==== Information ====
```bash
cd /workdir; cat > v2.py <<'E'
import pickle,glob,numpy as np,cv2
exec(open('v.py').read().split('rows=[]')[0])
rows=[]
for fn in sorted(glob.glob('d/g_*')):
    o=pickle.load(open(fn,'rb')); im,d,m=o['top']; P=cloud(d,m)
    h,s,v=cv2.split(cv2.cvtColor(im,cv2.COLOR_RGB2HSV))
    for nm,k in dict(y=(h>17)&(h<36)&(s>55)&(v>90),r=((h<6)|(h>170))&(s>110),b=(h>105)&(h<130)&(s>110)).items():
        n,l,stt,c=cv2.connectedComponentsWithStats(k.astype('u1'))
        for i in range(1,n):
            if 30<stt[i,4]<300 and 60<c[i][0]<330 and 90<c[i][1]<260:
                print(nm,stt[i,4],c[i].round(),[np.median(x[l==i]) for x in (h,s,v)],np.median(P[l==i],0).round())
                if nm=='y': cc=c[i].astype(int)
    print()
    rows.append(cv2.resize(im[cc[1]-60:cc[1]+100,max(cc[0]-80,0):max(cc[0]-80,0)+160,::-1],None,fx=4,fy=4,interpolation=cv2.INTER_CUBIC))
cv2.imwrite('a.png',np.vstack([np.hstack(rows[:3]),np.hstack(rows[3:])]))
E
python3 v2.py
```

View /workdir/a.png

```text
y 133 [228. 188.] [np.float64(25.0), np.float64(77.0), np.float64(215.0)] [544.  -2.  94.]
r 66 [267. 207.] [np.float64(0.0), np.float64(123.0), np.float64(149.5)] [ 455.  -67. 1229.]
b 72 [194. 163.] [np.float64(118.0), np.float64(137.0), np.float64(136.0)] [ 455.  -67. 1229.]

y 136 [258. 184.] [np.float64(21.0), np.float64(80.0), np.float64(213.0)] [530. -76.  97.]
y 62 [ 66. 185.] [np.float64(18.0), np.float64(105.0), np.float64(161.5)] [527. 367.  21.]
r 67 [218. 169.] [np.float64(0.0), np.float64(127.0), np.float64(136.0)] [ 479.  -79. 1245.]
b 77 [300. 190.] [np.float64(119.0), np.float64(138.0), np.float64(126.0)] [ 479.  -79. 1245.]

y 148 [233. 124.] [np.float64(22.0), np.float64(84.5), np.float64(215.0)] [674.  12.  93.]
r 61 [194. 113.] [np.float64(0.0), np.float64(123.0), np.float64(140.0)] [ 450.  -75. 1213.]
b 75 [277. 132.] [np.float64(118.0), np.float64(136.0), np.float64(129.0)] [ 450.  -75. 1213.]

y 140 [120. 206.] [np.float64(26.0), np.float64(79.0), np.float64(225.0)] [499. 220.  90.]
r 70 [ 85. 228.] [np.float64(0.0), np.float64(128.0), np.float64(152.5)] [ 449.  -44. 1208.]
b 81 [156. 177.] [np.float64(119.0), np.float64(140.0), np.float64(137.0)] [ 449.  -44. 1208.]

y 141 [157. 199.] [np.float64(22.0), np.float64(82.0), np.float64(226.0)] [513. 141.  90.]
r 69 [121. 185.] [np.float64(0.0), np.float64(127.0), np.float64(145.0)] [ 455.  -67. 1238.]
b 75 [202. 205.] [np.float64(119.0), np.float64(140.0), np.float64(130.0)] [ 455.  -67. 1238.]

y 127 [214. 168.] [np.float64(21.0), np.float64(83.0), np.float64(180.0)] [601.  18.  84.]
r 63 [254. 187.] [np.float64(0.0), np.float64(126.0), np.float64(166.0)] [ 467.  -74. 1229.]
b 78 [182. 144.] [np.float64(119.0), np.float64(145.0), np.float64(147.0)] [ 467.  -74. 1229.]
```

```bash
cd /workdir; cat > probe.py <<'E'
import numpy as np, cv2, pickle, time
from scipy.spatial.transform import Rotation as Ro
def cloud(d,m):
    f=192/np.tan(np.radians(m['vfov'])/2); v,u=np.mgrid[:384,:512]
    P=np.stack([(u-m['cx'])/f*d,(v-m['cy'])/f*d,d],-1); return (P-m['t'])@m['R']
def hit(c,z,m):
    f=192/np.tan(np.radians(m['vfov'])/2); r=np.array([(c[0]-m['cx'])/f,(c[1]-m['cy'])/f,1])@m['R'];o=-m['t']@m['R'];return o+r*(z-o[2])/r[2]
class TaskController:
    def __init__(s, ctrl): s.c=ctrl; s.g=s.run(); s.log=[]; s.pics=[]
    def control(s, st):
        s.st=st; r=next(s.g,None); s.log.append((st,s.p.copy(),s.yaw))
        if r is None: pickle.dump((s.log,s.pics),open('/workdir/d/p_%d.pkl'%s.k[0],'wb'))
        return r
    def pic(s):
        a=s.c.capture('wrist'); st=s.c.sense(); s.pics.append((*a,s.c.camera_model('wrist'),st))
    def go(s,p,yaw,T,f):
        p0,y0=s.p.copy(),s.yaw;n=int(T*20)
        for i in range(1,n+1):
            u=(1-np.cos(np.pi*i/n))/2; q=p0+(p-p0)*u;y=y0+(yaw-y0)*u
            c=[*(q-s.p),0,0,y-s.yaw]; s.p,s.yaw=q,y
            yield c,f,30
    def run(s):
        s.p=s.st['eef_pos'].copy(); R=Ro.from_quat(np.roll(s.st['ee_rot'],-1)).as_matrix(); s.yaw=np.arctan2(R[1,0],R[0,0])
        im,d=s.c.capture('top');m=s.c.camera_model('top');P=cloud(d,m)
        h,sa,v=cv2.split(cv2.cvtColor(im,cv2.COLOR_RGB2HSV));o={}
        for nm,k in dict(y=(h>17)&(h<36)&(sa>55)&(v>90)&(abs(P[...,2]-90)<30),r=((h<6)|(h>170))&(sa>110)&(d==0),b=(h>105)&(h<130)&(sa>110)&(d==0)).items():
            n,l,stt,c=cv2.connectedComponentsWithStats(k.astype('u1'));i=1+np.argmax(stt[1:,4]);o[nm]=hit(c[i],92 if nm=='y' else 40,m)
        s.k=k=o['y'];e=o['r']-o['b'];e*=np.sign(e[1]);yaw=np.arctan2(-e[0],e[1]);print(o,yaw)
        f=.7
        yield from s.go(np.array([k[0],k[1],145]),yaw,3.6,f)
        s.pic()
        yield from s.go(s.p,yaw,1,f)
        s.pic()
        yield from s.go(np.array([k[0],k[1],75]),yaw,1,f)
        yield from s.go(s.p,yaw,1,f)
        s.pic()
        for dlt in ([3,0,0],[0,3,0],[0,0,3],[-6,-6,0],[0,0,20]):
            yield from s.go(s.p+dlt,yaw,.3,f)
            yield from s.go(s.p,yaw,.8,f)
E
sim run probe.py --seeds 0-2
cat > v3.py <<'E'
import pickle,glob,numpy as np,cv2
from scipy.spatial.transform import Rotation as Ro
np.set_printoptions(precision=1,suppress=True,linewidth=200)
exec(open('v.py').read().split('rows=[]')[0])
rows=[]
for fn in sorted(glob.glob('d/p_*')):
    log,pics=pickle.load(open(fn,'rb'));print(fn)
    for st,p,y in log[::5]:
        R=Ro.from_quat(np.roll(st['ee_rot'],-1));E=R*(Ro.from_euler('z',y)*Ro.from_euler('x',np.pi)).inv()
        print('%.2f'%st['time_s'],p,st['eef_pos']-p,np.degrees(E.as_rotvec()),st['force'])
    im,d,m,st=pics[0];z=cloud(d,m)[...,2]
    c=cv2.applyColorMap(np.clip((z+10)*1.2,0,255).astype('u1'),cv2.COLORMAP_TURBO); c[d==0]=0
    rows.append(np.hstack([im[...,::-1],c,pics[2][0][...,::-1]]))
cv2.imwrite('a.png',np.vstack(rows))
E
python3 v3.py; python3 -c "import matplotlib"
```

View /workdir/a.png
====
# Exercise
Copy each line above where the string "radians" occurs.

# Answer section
    f=192/np.tan(np.radians(m['vfov'])/2); v,u=np.mgrid[:384,:512]
    f=192/np.tan(np.radians(m['vfov'])/2); r=np.array([(c[0]-m['cx'])/f,(c[1]-m['cy'])/f,1])@m['R'];o=-m['t']@m['R'];return o+r*(z-o[2])/r[2]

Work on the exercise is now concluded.